Leonardo Arruda comentou a divulgação de uma lista de possíveis nomes da direita na disputa pelo Palácio dos Leões que inclui o prefeito de São Luís, Eduardo Braide, e do ex-senador Roberto Rocha, mas exclui Lahesio Bonfim. O presidente do Novo disse não acreditar que tal lista tenha poder de definir os rumos da política do Maranhão ou o sentimento das ruas.

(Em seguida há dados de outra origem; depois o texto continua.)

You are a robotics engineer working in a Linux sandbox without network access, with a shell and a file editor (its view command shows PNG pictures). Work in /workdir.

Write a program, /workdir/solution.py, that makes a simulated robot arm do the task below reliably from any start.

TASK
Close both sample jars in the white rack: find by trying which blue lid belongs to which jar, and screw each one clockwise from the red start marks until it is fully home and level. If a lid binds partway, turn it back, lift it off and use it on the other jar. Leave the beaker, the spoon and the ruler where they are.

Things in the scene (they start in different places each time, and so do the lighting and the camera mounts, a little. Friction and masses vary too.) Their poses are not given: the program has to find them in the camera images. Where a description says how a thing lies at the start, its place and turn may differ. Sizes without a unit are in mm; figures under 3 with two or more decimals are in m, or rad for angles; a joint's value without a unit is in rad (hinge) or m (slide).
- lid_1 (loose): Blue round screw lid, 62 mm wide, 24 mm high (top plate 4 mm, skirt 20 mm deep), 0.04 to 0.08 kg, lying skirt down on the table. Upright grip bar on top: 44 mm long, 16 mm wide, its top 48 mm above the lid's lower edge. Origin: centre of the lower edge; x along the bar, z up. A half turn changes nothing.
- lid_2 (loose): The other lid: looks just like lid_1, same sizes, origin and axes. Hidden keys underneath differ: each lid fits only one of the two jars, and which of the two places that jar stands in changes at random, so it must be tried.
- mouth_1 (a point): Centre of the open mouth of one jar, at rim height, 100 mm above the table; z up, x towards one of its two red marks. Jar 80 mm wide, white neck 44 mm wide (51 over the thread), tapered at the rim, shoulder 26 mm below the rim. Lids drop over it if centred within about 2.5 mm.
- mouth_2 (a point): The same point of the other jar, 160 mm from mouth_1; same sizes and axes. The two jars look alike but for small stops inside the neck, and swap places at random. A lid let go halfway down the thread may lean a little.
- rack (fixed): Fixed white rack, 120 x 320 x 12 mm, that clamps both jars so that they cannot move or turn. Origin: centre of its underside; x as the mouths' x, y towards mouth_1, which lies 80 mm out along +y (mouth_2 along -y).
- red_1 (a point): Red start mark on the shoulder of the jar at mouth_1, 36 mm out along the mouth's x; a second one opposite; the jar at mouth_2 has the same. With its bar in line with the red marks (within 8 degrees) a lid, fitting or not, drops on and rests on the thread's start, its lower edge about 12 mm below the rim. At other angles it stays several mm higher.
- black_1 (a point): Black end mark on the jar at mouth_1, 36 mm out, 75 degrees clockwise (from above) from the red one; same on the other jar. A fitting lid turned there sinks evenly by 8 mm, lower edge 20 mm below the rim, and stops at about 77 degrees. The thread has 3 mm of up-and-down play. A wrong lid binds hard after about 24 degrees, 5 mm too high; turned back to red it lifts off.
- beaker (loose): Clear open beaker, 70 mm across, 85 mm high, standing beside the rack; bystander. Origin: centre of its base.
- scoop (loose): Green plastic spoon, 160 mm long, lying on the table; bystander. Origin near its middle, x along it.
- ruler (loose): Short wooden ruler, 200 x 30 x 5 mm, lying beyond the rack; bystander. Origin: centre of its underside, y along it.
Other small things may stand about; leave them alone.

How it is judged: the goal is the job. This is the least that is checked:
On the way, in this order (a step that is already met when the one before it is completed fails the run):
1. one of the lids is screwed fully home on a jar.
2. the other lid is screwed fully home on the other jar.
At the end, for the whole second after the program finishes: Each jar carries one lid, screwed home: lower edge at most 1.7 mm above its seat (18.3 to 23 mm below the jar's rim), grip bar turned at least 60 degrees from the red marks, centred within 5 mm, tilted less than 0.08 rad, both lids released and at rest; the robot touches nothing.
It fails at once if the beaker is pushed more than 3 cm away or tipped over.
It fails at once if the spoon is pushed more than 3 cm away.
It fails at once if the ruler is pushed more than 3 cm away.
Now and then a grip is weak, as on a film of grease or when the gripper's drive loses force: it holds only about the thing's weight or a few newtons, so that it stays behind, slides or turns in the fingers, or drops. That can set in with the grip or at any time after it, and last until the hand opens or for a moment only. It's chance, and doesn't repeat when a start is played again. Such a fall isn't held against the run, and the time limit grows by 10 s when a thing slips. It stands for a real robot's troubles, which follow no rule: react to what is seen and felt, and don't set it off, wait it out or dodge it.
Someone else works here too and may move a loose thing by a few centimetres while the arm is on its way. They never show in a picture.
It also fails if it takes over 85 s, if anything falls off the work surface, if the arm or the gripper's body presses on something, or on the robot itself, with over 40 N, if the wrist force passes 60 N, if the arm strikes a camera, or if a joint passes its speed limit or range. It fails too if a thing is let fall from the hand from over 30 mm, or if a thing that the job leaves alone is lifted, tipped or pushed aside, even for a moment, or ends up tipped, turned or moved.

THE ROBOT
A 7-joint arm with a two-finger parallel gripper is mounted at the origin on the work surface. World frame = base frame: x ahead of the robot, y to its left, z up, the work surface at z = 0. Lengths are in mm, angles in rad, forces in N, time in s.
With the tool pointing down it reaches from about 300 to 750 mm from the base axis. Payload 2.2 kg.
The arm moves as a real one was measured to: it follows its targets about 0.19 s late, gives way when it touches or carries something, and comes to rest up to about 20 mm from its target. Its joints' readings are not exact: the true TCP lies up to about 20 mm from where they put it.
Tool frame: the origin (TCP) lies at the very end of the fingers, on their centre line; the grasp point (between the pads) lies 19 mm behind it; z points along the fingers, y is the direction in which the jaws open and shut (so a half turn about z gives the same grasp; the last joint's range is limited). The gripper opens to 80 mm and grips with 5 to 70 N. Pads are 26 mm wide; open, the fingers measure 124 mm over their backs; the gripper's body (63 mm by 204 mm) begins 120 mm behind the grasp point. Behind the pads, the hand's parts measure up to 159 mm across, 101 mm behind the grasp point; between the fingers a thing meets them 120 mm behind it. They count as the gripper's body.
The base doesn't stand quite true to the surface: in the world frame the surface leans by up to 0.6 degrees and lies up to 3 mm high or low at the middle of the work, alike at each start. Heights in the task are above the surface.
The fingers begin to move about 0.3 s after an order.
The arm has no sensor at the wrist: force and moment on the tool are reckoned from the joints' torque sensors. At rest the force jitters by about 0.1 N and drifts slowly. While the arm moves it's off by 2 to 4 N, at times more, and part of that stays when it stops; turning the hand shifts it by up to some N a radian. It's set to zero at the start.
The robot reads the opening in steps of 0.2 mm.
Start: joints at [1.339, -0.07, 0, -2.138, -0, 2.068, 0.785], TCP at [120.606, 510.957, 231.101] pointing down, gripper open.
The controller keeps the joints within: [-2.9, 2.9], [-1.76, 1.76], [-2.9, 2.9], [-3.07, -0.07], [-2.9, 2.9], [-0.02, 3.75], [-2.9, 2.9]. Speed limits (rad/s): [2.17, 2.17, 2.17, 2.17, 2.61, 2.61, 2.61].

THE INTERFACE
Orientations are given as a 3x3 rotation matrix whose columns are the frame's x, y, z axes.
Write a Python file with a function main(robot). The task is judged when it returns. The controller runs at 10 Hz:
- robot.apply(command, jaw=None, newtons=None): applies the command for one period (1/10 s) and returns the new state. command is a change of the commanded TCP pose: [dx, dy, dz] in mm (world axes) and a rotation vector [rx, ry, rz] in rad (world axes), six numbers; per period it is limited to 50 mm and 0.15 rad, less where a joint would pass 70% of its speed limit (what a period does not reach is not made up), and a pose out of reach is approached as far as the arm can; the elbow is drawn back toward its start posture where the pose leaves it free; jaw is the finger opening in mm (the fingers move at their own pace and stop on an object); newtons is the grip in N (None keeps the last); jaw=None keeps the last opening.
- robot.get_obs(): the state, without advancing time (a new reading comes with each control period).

Leonardo Arruda lembrou que na eleição de 2022 o PL não apoiou a candidatura de Lahesio a governador, mas sim coligou, declarou apoio e fez campanha para o senador Weverton Rocha. Ele citou o suposto envolvimento de Weverton em escândalos de corrupção no âmbito da previdência e ressaltou que o senador é investigado pela CPMI do INSS.
“Foi esse PDT de Weverton Rocha que o PL acompanhou em 2022 e nem por isso o Lahesio saiu com um resultado inexpressivo das urnas. Ele ficou em segundo lugar”, frisou.
O presidente estadual do Novo recordou que, apesar da aliança do PL com o PDT de Weverton Rocha, Lahesio manteve o apoio à candidatura do então presidente da República, Jair Bolsonaro, à reeleição. “Lahesio foi o único candidato no estado do Maranhão que teve coragem de levantar a bandeira da direita.e defender o nome de Bolsonaro”, ressaltou.
Leonardo Arruda disse estar muito tranquilo com a divulgação dos manuscritos que excluem o nome de Lahesio por acreditar que quem vai decidir os rumos do Maranhão é o povo, porque, em sua visão, o poder está nas mãos do povo. “Eu acho que só tem uma forma de avançar, é com a força do povo. Sem o povo, a gente não vai pra frente. Se depender da classe política, o Lahesio não existe. Se depender da classe política, o Novo está morto. A gente depende é do povo”, sustentou.